Not that NASA can complain—the mission exceeded expectations in every way. Wall at Space.com reports that Opportunity and its twin Spirit were launched in 2003 and reached Mars in 2004. Originally the rovers were designed to last just 90 days and travel 1,100 yards in search of signs of water. Opportunity instead lasted 15 years and traveled 28.06 miles, snapping 217,594 raw images. Spirit got stuck in soft dirt and stopped communicating in 2010. It was officially declared dead in 2011.
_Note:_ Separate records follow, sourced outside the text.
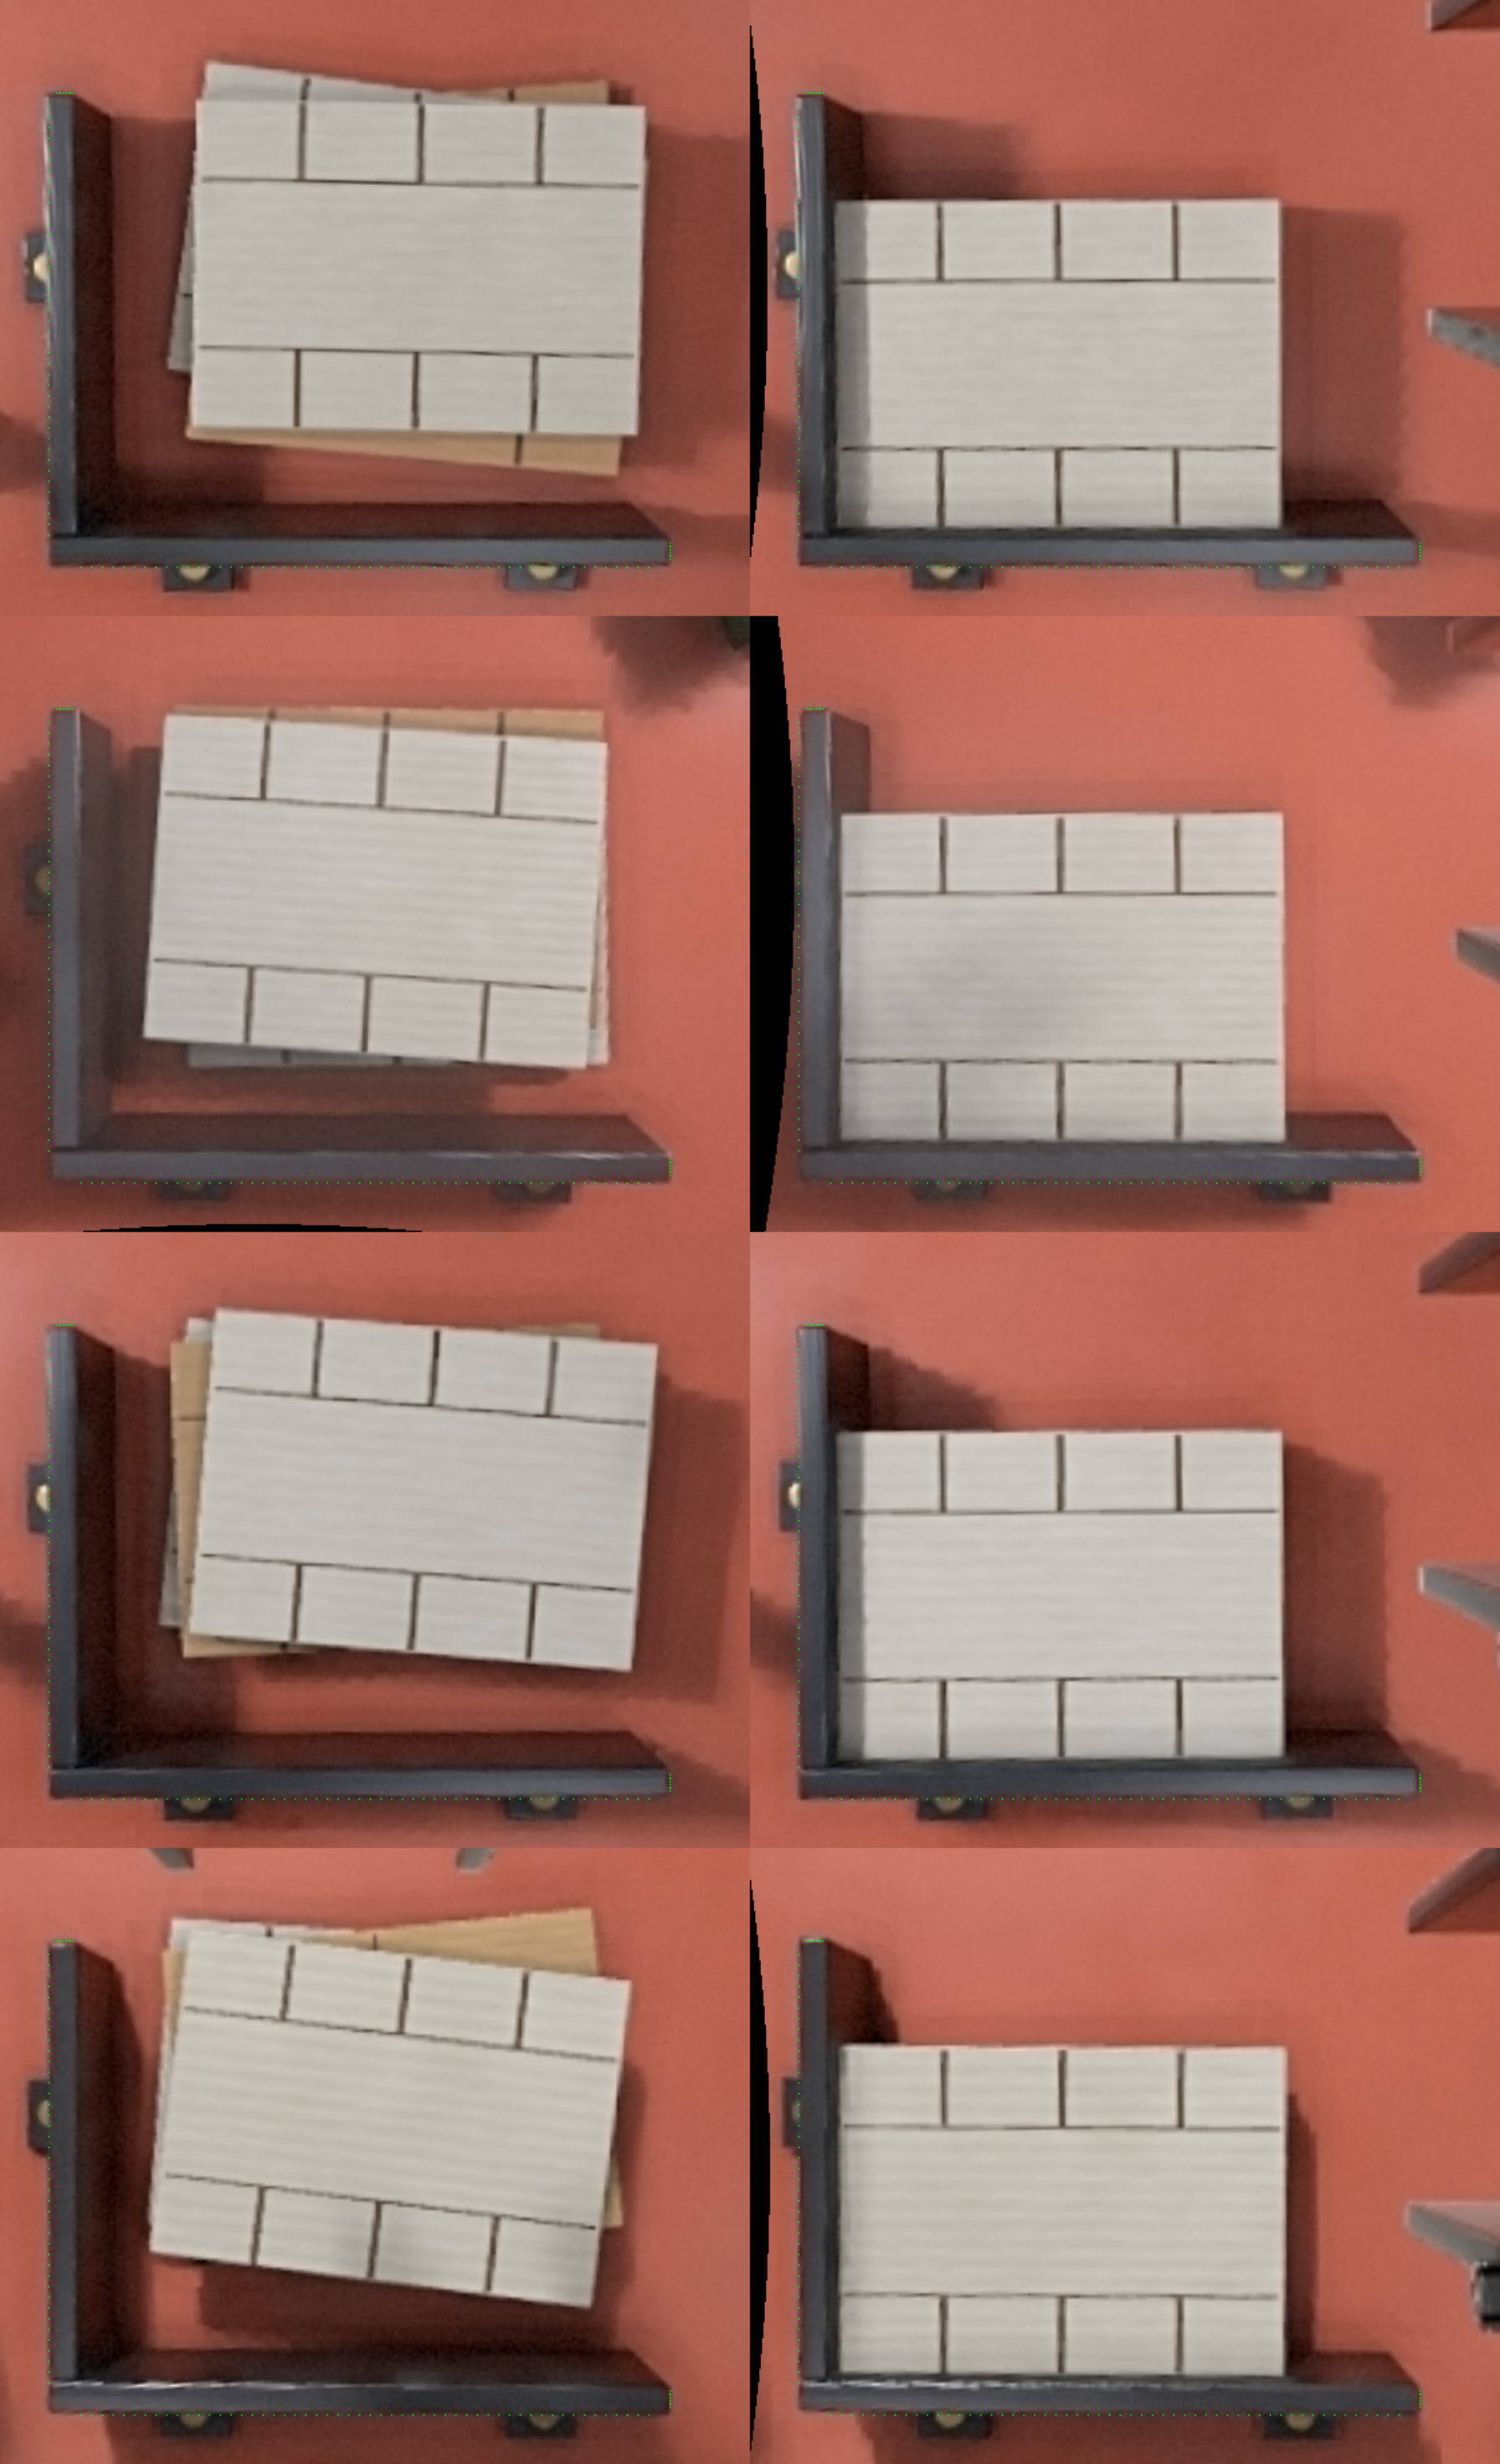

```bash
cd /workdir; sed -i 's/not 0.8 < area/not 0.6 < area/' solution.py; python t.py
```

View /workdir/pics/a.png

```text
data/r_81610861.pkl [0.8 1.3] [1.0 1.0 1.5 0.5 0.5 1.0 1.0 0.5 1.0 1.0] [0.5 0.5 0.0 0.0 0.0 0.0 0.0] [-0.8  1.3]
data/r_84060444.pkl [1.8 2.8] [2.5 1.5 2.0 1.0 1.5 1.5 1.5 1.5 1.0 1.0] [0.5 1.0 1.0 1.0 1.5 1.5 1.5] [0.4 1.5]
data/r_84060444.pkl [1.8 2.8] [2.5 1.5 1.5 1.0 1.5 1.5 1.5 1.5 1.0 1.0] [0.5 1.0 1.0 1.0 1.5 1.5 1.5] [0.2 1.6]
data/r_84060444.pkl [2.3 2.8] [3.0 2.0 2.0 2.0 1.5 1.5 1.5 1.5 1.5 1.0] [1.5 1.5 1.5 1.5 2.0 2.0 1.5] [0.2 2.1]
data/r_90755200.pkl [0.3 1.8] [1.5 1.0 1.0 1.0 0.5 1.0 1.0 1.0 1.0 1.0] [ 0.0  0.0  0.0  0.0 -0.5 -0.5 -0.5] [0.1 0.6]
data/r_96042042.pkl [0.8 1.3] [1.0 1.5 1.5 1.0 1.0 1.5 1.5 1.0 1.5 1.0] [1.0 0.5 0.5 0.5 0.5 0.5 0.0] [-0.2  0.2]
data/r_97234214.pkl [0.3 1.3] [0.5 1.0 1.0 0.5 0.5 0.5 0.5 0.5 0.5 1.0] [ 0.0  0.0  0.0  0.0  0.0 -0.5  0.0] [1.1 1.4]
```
Opportunity found ample evidence that water once flowed on Mars, including the presence of hematite, gypsum and other compounds that—at least on Earth—usually form in the presence of water, reports Elizabeth Howell at Space.com. After surviving 21 months on Mars, Opportunity’s mission was extended and the craft was sent to the rim of the Victoria Crater in 2006. In July 2007, it encountered a huge dust storm that almost ended its mission, dropping its power levels to critical levels. But it pulled through, and took the risky move of driving down into the crater itself and explored its geology for a year. In August 2008, it crawled up the other rim of the Victoria Crater. That’s when researchers decided to swing for the fences and headed Opportunity toward the Endeavor crater, 13 miles away.

Geologists believed the crater contained exposed rocks from the Noachian Period 3.6 to 4.2 billion years ago. “The chance to study Mars’ Noachian Period had long been something of a Holy Grail mission for planetary geologists,” writes A.J.S. Rayl at the Planetary Society. It took three years for Opportunity to make the trek to the crater, which it reached in August 2011. Over the course of nearly seven years, it explored the unique geology of Endeavor, finding new rocks and materials seen nowhere else on the planet and identified a whole host of targets for future missions.

NASA’s large 10-foot-long Curiosity rover, which landed on Mars in 2012, is still exploring the planet, though it is currently experiencing glitches in its main computer. Another rover similar to Curiosity is expected to launch in July 2020. NASA will conduct a contest to allow students from K-12 to name the new rover some time this year, just as long as they don’t choose Rover McRoverface.